Job Description:
We are seeking a highly skilled Graduate AI and Machine Learning Engineer to join our team. The ideal candidate will have a strong understanding of machine learning concepts and experience with automation, infrastructure management, and data science.
The successful candidate will work closely with our Data Science team to introduce automation and governance in their machine learning pipelines. They will also manage the infrastructure and orchestration pipelines needed to automatically train and bring machine learning models to production.
In addition, the Graduate AI and Machine Learning Engineer will implement solutions to monitor the performance of Machine Learning models in production over time and work in teams with other technical experts, including Data Engineers, Data Scientists, MLOps Engineers, and Data Visualization Specialists.
Responsibilities:
• Work closely with the Data Science team to introduce automation and governance in their machine learning pipelines.
• Manage the infrastructure and orchestration pipelines needed to automatically train and bring machine learning models to production.
• Implement solutions to monitor the performance of Machine Learning models in production over time.
• Work in teams with other technical experts, including Data Engineers, Data Scientists, MLOps Engineers, and Data Visualization Specialists.
• Interact with domain experts from different industries to understand and tackle challenging problems.
• Explore and understand client data in relation to the problem you're tackling and communicate findings to clients and stakeholders.
About You:
To be considered for this role, you will need to have a minimum of a Bachelor's degree in Engineering or Computer Science and preferably a Master's degree in Data Science or Artificial Intelligence. You will also need excellent communication skills, an ability to articulate complex information in a meaningful way to wide and varied audiences, and a strong understanding of key concepts in computer science (databases, software engineering practices, cloud computing - especially AWS) and data science (machine learning process).

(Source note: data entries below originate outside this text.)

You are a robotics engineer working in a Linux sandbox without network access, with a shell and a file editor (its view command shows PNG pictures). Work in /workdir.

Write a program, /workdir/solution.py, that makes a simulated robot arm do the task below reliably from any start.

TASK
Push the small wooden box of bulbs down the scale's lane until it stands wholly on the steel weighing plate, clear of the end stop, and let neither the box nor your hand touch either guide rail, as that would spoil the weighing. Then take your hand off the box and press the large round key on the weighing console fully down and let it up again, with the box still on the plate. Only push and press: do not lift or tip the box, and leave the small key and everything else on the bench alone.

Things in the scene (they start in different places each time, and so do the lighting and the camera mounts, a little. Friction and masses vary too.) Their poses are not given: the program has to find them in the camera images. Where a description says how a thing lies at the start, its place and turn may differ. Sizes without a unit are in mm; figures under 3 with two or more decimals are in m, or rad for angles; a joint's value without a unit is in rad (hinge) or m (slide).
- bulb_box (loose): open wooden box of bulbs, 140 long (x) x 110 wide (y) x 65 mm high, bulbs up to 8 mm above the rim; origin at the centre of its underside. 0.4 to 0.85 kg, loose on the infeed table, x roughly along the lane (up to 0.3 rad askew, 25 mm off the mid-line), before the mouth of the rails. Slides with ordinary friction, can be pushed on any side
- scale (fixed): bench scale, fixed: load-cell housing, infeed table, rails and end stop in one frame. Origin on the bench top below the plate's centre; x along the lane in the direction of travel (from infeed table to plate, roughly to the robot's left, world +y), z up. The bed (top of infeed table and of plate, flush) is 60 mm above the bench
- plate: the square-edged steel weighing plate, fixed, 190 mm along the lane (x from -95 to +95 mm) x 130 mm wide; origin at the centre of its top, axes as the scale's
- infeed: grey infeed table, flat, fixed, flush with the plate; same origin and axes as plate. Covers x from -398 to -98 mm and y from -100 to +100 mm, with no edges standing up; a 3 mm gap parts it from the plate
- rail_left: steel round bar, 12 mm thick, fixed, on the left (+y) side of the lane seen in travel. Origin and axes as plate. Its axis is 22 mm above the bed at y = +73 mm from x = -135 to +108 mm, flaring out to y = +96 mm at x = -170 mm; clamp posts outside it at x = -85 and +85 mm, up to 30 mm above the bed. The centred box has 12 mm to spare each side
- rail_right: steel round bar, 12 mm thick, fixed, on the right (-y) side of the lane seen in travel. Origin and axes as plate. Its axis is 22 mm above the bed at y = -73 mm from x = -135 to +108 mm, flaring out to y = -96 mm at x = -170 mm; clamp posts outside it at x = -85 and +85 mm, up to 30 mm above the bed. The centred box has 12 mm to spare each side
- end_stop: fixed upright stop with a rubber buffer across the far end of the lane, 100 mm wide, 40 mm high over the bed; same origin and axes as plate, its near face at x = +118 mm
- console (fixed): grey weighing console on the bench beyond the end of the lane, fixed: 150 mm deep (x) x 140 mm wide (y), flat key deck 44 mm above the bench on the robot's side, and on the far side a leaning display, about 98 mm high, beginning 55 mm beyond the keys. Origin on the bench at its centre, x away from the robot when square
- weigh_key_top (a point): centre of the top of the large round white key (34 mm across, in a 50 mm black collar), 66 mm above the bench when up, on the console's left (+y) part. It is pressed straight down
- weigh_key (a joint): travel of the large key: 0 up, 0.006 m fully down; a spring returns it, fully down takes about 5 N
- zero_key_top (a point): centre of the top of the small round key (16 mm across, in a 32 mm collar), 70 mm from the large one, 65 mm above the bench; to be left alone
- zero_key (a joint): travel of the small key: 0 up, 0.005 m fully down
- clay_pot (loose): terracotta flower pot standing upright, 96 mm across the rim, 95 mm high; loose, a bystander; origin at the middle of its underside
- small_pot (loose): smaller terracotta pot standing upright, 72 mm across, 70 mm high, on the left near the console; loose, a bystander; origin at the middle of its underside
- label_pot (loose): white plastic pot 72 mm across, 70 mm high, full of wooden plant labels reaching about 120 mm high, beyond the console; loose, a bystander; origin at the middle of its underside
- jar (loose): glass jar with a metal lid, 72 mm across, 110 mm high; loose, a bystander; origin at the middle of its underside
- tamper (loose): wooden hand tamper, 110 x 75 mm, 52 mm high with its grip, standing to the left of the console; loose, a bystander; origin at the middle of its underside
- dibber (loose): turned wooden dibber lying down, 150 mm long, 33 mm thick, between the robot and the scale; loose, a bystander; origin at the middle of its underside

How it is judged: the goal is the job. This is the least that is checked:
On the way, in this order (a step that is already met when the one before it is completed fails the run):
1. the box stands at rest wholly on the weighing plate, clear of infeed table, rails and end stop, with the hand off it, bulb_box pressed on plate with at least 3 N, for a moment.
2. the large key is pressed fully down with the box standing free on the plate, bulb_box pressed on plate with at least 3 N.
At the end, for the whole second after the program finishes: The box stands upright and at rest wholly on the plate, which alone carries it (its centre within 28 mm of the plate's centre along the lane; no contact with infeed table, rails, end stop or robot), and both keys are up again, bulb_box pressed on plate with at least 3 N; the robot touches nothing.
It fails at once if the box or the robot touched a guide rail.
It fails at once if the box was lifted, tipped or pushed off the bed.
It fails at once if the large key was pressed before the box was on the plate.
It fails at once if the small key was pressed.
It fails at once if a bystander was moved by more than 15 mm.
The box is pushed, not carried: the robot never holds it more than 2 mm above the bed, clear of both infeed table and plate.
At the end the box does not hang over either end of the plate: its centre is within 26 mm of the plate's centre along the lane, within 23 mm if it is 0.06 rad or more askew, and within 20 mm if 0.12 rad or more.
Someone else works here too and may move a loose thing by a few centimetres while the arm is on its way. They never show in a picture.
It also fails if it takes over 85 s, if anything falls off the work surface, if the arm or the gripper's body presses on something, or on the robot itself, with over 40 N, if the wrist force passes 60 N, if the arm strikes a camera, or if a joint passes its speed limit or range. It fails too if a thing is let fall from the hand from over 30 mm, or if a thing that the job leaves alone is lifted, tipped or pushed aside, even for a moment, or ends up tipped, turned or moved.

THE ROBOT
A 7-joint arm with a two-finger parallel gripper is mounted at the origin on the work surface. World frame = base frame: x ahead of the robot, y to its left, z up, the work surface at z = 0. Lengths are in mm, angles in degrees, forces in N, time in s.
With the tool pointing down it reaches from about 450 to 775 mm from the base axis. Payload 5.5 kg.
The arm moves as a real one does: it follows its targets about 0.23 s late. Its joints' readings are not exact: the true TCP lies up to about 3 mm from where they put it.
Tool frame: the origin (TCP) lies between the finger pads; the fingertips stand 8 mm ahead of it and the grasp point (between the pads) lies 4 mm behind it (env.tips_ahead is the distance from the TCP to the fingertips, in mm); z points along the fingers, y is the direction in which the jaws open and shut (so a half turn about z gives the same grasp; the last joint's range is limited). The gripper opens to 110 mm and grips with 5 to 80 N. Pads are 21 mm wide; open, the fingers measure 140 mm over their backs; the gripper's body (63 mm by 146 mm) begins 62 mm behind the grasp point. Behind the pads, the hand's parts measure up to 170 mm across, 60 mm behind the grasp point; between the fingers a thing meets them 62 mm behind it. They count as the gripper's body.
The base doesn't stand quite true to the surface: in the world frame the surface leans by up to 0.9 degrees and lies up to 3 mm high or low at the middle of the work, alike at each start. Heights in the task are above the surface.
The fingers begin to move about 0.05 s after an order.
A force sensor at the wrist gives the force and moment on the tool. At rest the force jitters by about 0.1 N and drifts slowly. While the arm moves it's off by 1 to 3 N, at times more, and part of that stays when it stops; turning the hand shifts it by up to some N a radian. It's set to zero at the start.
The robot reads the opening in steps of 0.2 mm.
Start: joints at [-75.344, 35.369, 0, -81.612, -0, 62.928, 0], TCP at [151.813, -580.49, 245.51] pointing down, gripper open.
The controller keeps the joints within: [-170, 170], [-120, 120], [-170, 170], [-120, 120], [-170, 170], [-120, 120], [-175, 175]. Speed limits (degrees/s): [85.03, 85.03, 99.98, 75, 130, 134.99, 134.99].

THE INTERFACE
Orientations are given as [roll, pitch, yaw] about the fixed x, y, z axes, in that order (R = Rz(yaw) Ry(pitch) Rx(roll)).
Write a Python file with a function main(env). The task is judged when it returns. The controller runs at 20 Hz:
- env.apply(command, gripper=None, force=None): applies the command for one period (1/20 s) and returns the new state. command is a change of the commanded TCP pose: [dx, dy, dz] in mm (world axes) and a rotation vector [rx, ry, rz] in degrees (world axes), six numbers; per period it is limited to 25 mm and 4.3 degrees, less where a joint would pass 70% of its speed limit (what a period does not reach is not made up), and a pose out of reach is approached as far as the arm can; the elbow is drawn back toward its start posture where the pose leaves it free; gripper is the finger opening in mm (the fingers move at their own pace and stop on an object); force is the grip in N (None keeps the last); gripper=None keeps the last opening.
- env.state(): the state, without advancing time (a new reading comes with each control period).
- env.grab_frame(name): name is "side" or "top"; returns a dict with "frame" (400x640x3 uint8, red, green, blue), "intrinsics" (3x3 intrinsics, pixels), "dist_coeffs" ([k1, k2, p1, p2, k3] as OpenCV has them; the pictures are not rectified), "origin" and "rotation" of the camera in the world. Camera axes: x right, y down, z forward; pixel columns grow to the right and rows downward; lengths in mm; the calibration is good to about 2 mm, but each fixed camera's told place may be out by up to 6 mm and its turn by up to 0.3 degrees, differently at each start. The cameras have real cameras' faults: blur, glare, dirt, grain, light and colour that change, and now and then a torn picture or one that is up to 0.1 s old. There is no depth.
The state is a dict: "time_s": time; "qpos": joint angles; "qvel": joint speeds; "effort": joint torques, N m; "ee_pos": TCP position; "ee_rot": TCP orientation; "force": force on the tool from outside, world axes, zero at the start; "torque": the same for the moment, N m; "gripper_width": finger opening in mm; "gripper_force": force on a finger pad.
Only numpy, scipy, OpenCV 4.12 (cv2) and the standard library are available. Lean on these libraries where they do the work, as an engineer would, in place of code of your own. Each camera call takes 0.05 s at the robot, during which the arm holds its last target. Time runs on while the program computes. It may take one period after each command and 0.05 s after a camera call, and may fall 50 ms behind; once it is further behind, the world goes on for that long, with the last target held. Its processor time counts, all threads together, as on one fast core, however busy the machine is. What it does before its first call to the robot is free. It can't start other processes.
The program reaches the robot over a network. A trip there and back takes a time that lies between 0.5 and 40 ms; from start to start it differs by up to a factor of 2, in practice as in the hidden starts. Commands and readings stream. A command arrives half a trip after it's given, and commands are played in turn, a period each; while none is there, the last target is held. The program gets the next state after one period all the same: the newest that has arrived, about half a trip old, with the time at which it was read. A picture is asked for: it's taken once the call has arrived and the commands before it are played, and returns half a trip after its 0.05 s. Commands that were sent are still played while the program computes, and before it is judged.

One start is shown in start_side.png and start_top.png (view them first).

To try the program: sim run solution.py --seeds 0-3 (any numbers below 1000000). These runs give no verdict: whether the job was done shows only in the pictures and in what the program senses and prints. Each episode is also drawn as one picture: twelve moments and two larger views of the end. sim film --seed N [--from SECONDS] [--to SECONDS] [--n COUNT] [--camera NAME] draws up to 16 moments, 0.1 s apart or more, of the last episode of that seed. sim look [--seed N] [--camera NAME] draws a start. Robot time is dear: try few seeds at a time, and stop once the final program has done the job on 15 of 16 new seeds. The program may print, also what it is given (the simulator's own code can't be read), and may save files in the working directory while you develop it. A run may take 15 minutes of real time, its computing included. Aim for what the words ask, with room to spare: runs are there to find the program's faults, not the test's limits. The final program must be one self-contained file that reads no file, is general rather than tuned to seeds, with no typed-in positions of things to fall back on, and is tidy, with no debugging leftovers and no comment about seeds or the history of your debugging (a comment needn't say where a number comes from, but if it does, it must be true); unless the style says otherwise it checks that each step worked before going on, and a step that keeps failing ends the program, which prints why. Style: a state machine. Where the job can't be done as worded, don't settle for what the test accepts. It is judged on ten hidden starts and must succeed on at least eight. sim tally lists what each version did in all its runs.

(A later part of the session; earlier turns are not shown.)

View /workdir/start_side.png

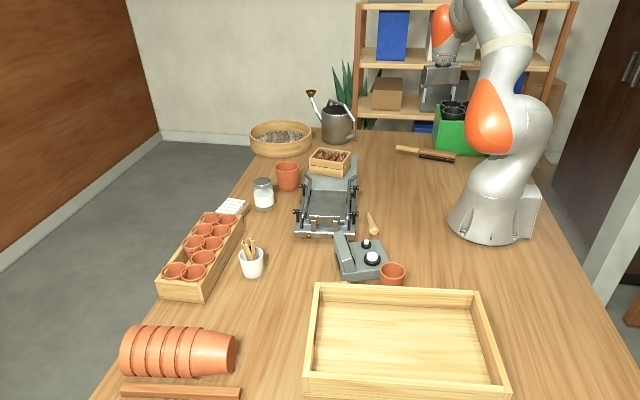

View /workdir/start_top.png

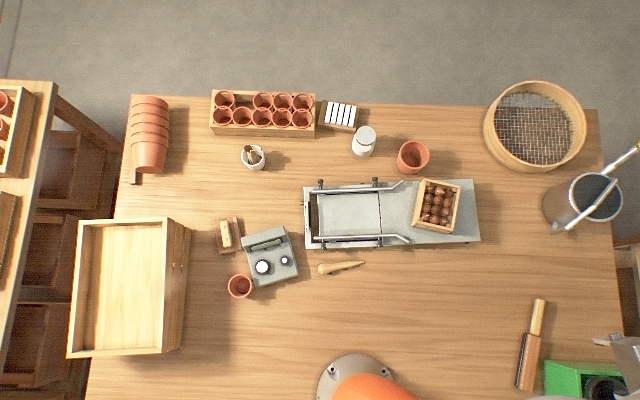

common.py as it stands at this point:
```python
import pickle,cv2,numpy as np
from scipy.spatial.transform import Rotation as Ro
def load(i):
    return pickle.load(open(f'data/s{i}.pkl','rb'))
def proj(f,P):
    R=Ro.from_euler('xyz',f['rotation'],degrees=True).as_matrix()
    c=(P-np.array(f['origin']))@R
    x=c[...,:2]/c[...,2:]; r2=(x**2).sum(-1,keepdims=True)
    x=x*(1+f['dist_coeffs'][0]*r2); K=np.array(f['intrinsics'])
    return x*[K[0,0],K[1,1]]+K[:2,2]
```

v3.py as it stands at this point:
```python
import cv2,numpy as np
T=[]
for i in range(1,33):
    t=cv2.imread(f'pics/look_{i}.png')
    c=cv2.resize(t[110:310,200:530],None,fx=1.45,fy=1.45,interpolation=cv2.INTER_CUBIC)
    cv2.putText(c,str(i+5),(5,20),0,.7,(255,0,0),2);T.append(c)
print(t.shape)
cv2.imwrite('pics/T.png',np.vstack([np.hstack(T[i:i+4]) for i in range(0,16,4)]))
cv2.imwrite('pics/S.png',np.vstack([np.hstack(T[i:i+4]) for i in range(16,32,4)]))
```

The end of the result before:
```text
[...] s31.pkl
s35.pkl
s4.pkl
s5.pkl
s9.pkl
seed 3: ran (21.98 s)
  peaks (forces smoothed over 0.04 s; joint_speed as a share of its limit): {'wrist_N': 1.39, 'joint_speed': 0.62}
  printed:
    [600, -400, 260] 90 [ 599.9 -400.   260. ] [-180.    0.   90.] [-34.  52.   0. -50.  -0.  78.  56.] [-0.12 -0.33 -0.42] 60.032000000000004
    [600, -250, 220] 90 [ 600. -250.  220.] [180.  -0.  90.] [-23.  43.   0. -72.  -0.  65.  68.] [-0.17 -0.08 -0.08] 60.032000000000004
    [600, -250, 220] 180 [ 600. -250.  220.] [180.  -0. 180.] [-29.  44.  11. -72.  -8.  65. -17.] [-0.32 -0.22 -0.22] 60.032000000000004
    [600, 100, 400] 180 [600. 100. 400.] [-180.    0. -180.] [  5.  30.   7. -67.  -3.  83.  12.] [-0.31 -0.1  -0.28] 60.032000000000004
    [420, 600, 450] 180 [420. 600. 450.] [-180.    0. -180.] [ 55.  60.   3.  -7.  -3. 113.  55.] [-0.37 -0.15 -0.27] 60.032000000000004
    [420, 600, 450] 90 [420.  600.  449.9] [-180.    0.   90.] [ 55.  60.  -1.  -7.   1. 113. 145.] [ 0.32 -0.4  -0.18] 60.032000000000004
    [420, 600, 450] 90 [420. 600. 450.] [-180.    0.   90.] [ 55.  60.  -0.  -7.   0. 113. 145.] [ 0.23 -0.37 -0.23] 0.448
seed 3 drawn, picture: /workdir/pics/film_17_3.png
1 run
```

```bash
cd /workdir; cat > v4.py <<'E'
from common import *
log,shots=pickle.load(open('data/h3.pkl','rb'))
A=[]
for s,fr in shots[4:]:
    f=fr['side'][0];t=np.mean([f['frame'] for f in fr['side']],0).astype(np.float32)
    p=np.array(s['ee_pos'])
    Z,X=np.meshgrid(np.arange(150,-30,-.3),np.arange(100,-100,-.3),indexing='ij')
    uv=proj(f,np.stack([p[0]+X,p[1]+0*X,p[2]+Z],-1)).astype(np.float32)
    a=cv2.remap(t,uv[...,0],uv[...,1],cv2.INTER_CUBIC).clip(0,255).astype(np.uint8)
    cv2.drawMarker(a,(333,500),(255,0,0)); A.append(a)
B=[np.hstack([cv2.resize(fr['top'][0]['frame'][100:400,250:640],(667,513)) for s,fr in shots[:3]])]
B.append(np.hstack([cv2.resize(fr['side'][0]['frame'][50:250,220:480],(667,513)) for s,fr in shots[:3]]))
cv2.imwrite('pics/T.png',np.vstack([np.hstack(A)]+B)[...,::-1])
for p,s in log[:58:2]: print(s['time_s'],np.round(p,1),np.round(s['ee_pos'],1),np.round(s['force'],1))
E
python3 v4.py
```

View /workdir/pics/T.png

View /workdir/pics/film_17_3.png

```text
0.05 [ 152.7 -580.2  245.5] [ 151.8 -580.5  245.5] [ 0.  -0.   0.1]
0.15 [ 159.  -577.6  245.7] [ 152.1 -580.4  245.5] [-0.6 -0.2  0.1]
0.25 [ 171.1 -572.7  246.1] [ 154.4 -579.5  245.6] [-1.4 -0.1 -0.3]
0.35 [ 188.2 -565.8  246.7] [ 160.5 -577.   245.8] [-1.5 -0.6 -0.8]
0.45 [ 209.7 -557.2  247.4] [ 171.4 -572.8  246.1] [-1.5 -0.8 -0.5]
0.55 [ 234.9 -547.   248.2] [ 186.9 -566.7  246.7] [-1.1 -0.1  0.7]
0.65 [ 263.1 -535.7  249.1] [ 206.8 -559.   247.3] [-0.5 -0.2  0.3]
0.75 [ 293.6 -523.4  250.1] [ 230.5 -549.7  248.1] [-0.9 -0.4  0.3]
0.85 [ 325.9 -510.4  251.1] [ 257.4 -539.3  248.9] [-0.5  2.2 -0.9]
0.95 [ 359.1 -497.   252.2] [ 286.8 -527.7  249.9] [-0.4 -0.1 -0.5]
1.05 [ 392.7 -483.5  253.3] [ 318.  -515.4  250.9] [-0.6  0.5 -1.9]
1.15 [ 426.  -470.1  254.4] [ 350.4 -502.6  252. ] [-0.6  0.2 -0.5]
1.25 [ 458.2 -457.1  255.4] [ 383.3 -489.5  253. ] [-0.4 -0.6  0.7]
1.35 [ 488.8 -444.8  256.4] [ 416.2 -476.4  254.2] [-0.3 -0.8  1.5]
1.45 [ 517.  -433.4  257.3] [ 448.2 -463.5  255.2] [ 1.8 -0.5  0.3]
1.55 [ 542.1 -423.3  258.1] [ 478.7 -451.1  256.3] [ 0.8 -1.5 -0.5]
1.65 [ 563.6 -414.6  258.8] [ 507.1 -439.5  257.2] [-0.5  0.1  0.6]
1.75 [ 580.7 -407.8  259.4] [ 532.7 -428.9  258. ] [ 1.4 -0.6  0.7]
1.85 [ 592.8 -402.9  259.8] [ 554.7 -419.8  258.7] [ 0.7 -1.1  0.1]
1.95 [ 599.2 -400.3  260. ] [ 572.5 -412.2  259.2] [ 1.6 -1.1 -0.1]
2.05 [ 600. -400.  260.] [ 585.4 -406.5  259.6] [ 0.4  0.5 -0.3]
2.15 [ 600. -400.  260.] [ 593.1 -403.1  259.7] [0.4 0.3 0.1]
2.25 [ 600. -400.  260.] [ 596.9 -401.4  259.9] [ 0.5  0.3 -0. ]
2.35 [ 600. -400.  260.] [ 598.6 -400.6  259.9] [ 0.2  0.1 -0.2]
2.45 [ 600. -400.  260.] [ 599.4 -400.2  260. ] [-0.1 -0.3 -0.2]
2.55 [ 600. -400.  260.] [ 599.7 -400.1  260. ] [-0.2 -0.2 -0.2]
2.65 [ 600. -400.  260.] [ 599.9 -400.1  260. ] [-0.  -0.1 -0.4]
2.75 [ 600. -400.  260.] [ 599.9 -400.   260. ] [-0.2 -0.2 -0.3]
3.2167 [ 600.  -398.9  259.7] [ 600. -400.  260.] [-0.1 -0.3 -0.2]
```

Additionally, you should have excellent knowledge of Python, including PyTorch, TensorFlow, and scikit-learn, as well as initial knowledge of LangChain and RAGAS. Familiarity with CI/CD workflows is required, and experience with containerisation and deployment using Docker/Kubernetes will be considered a plus. You should also have 1+ year of experience working in a relevant role (training, evaluating, and deploying Machine learning models), demonstrate a growth mindset in terms of picking up new challenges and transforming them into opportunities to learn, and flexibility regarding business travel and a positive attitude towards working across different client projects.